O Projeto Interdisciplinaridade dessa Secretaria tinha por intenção contribuir com um ensino que fizesse sentido para as necessidades da vida. Assim, apoiava-se na dinâmica de temas geradores, a qual levava em consideração a realidade e a necessidade dos alunos e da comunidade. Criava-se um contexto de conscientização sociopolítica de acordo com a teoria freiriana, em uma busca conjunta de ações que articulavam interdisciplinarmente não só as questões sociais, mas também os conteúdos das diferentes disciplinas curriculares. Após quatro anos de trabalho e da gestão Paulo Freire na Secretaria de Educação do município de São Paulo, encontramos em Sampaio, Quadrado e Pimentel (1994) alguns pontos, por eles analisados, sobre a proposta interdisciplinar ocorrida nesse período na rede pública municipal. Os autores apontam os aspectos facilitadores bem como os dificultadores desse processo.

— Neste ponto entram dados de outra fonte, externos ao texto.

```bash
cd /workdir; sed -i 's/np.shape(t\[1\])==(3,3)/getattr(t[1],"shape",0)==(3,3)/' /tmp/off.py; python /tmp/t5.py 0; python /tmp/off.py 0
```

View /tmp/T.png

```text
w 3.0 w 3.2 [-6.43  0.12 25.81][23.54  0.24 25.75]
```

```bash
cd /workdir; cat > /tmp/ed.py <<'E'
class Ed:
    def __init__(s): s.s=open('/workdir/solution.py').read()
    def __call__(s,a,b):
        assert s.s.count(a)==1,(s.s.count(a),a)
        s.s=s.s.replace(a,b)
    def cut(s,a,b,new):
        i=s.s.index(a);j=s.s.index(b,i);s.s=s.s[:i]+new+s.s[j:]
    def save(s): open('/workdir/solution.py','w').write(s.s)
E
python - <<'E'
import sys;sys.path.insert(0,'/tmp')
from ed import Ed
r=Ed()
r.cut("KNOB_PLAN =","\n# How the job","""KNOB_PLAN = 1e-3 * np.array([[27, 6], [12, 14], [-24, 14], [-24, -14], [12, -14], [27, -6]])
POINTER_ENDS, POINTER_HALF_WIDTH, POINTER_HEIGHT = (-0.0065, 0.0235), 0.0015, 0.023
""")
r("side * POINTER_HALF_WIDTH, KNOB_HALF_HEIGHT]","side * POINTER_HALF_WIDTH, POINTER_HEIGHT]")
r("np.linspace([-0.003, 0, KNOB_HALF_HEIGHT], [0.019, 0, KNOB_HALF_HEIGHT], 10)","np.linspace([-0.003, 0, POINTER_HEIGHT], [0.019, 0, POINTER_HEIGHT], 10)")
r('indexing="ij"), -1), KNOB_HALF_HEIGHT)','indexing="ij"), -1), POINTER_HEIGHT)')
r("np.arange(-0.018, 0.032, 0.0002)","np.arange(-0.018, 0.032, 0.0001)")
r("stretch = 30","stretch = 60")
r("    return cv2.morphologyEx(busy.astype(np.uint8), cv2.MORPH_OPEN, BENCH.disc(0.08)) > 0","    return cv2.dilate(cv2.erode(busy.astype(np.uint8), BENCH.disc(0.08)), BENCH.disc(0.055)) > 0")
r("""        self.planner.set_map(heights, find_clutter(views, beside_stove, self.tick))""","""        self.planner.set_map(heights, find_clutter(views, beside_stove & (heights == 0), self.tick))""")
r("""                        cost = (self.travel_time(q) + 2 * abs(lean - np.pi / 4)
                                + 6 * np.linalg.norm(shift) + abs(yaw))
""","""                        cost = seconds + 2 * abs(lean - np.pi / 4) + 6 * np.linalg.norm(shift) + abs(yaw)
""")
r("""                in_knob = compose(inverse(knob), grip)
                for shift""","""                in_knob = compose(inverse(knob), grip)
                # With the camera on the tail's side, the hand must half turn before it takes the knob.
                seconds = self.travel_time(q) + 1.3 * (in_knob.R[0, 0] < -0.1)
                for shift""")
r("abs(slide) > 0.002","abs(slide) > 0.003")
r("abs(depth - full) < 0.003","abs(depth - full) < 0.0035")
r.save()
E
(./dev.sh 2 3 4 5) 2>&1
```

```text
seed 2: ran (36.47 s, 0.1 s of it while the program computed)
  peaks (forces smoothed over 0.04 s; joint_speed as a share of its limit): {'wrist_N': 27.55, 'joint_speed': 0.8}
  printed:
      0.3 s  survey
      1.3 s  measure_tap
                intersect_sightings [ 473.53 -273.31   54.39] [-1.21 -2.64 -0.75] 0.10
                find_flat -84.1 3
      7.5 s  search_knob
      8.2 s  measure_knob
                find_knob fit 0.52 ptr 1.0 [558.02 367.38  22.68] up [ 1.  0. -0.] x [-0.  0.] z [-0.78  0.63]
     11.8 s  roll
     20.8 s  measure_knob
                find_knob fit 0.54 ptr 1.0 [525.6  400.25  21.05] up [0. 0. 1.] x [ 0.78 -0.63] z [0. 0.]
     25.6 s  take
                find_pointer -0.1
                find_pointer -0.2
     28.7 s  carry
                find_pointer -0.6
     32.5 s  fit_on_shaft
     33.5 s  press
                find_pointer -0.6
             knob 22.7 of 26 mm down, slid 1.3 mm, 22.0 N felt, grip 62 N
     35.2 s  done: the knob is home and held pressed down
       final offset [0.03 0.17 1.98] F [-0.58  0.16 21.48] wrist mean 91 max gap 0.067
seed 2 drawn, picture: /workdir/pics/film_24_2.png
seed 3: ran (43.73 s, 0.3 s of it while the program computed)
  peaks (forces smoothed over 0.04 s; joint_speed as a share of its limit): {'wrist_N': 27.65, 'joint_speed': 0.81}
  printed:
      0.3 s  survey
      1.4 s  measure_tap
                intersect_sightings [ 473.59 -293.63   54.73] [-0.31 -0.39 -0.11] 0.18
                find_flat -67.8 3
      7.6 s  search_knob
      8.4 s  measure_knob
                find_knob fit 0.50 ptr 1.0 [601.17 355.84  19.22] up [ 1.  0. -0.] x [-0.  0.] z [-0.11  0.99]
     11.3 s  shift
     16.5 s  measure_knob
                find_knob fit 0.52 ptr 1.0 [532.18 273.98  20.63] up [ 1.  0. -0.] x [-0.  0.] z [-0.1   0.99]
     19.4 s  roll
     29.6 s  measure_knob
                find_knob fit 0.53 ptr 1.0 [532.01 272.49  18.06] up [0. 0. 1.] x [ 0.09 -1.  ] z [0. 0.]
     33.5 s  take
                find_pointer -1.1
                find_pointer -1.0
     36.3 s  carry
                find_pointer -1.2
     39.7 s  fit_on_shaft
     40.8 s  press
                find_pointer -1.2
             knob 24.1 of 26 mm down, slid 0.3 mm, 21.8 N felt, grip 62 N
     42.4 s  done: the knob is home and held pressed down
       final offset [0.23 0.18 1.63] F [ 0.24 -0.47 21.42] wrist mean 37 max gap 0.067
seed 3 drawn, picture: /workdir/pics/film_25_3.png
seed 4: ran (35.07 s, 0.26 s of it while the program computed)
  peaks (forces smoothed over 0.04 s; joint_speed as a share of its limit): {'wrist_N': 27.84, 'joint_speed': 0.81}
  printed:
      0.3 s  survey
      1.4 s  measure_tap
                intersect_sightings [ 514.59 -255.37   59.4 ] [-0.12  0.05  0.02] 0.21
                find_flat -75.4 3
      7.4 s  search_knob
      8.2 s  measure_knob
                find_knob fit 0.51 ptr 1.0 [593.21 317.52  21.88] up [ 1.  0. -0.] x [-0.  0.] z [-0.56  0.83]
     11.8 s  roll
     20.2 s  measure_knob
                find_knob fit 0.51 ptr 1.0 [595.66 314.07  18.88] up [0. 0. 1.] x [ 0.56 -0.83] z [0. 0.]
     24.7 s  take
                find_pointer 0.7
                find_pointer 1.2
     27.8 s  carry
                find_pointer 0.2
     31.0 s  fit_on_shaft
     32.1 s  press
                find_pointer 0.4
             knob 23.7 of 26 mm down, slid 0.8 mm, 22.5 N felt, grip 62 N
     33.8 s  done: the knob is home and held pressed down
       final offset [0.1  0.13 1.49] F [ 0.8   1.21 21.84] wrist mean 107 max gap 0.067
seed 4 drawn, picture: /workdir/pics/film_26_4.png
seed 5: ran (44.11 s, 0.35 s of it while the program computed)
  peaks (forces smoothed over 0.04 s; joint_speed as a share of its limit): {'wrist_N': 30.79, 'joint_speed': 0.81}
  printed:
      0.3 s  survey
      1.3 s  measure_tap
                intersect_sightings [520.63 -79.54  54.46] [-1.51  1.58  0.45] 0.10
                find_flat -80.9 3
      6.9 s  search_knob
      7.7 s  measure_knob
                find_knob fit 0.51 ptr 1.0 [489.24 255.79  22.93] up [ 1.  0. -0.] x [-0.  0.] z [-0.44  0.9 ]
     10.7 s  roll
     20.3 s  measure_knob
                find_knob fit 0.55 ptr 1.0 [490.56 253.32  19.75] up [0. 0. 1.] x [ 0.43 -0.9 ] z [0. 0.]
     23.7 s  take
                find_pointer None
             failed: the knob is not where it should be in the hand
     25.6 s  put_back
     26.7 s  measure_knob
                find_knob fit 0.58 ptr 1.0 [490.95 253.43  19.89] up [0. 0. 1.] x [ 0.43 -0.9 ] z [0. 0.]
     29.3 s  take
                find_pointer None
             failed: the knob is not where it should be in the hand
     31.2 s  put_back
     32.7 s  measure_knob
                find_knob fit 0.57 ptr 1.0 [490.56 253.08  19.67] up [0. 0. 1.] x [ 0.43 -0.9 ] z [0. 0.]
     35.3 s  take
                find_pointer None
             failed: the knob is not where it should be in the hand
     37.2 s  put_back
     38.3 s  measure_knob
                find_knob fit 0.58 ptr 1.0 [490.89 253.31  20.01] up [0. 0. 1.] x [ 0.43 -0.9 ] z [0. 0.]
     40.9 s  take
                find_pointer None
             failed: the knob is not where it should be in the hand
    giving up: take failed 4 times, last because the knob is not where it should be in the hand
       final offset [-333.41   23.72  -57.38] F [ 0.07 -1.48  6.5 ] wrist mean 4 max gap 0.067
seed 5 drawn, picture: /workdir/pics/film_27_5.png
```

Observou-se que os professores insatisfeitos com a prática tradicional de ensino eram os mais dispostos a superar os conflitos iniciais da ação de implantação do Projeto Interdisciplinaridade, como o levantamento do tema gerador e a condução do processo de ensino e aprendizagem entrelaçado com os conteúdos curriculares. Em contrapartida, enquanto havia professores que se pautavam nos conteúdos curriculares já conhecidos e buscavam modos de os integrar, outros realizavam uma ação inversa, que não colaborava com as bases do desafio e da ruptura inerentes ao modelo intencionado. Considera-se que esse é um fator que contribuiu para dificultar a universalização dessas ações nas escolas públicas da cidade de São Paulo.

Foi possível observar fatores que demonstraram resultados positivos na implementação do Projeto Interdisciplinaridade, como: a satisfação dos alunos com relação à escola e ao ensino (declarada pelos próprios alunos), a consideração da escola como referência na comunidade em que estava inserida e o aumento significativo da aprovação escolar. Para além das dificuldades e dos sucessos constatados, os autores afirmam que a ação pedagógica possibilitada pelo Projeto Interdisciplinaridade “[...] revelou traços inovadores de uma política em educação [...]” (SAMPAIO; QUADRADO; PIMENTEL, 1994, p. 107), possível de ser realizada nos mais diversos ambientes escolares, onde a dialogicidade deve seguir como parâmetro metodológico das ações

integradas que envolvem o ensino, especialmente quando ensaiamos propostas de inovação curricular ou metodológica dessa natureza no ambiente educacional.